So I was sitting in the car yesterday with my Dad and my friends Paul and Liana. I hadn't seen them for a while so I asked Liana, "What are you guys doing for fun these days?" She replied, "Oh nothing really. This afternoon we're going to a funeral." Thank goodness I didn't ask her what they do when they aren't trying to have fun.

Dad, hearing the word funeral, launched into a convoluted story about the funerals back in Hungary when he was a kid and how they scared the crap out of him. I wish I had an audio recording of his story so I could share it with you because I was in tears (of laughter) by the time he was done.

He described a draconian funeral procession where everyone in town had to participate on pain of excommunication, everyone dressed head to toe in black, everyone wailing and crying, the men even louder than the women. The procession had a wooden cart drawn by four mangy, depressed horses carrying the black casket, followed by the mourners, who were then followed by the band.

Yes I said band.

Not a happy band though. This was your classic Germanic oom-pah band with all the excitement and colour and dancing stripped away, leaving a pale miserable husk of an excuse for an oompah-band. They would play the blackest, most mournful dirges. Songs so utterly sad that only a sociopath could avoid crying. After a few songs, when the procession arrived at the graveyard, the mourners would be wailing and howling like wounded wolves.

They'd huddle around the grave, open up the casket for one last look at the yellowing cadaver, at which point the priest would begin shouting over the crying and screaming. (This next part is verbatim from Dad's story) "Da priest would do his wampire woodoo, wit holy water and udder whaddever and by da time he was finished, people would be trowing demselves in da grave dey were so sad."

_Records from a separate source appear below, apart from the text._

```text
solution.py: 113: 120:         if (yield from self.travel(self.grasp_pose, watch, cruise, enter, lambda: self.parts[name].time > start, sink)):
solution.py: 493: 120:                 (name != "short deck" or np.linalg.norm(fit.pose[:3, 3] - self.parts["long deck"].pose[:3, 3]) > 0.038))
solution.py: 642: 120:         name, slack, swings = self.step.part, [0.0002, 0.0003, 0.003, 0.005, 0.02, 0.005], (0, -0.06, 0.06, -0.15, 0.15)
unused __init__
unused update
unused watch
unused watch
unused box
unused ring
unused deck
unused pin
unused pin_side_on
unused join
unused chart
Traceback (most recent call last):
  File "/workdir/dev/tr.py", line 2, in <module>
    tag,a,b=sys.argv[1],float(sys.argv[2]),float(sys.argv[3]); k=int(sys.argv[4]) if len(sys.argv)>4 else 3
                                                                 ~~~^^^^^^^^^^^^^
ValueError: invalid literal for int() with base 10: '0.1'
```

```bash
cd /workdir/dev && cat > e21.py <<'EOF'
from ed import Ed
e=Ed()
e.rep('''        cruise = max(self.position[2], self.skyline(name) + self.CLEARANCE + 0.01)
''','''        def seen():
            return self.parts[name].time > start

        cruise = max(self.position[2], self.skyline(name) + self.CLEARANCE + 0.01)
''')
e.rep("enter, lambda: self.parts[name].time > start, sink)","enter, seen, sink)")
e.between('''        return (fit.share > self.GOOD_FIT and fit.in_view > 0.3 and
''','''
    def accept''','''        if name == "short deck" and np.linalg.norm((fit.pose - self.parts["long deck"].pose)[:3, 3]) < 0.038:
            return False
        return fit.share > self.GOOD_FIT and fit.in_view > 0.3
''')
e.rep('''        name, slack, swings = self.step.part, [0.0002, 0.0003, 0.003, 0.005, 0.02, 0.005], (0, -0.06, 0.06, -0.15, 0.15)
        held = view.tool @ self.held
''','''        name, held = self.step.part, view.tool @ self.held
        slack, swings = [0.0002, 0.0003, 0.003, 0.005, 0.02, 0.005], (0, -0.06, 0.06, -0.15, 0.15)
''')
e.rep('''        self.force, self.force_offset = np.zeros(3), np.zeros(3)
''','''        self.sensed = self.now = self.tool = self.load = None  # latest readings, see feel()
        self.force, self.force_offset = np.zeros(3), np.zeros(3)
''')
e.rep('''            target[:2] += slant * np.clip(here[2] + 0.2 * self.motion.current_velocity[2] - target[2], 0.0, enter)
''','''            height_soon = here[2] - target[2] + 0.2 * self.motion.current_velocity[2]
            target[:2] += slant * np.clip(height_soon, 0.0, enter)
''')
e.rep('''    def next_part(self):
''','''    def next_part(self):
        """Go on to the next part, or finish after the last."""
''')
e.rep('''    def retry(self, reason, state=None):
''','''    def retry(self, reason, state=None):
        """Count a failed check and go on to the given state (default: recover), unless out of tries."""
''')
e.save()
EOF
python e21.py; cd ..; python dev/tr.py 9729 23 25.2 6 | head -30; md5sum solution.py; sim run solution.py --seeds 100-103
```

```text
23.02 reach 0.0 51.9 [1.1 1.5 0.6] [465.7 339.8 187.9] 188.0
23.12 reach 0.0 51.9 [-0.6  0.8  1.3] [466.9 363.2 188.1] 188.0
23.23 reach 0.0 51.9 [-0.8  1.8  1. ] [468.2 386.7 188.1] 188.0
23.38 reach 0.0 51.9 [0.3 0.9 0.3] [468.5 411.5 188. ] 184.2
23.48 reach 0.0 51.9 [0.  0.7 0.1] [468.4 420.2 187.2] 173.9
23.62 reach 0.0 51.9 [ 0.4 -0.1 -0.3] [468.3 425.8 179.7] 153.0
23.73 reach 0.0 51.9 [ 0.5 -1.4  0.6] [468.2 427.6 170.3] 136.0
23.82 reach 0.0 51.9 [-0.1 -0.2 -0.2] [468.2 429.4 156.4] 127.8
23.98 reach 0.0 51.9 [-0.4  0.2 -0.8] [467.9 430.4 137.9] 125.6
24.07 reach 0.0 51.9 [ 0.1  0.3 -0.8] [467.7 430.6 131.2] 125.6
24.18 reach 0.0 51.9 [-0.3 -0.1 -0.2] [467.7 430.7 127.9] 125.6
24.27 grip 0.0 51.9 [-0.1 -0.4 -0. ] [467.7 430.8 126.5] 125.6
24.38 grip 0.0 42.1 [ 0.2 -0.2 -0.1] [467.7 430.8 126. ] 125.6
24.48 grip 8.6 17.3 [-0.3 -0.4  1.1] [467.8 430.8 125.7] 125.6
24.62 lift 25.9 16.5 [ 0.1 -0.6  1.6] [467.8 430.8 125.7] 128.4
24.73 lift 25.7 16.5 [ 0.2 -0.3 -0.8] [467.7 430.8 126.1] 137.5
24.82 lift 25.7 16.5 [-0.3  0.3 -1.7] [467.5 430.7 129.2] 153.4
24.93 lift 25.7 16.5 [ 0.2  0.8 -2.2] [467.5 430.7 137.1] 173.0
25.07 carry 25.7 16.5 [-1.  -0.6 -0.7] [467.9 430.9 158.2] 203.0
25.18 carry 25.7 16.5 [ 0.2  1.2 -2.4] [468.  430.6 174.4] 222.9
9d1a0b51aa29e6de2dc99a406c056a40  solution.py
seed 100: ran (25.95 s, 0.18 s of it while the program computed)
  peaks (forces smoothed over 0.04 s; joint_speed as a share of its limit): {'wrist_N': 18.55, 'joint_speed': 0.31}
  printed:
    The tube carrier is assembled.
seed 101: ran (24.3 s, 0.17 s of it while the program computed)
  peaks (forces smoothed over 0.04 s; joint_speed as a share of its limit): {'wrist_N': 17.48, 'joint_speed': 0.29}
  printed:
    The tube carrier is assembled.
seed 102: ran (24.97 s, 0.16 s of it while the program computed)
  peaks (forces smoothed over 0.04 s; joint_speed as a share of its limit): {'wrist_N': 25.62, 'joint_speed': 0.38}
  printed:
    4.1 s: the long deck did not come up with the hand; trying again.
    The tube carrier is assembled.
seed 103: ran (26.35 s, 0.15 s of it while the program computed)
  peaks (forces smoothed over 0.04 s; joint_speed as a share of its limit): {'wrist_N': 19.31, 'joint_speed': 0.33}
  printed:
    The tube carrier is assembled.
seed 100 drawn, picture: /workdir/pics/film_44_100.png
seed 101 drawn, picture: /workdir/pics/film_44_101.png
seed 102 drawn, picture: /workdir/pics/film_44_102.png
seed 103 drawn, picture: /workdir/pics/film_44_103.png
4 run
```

Then Dad says, "And dis went on every week!"

Classic.

During one of these happy occasions, my Dad climbed up onto cemetary walls for a better view. At the end of the procession, tied to the back of the casket cart by a rope, was a young bronco. For those of you not familiar with horses, a bronco is an untrained or imperfectly broken mustang. This means no one can ride it. My Dad decided that he would try riding it. As the horse passed underneath him, he jumped off the wall onto it's back. That day, he learned the true meaning of the phrase 'bucking bronco'.

At least his ride of terror was more fun than the funeral.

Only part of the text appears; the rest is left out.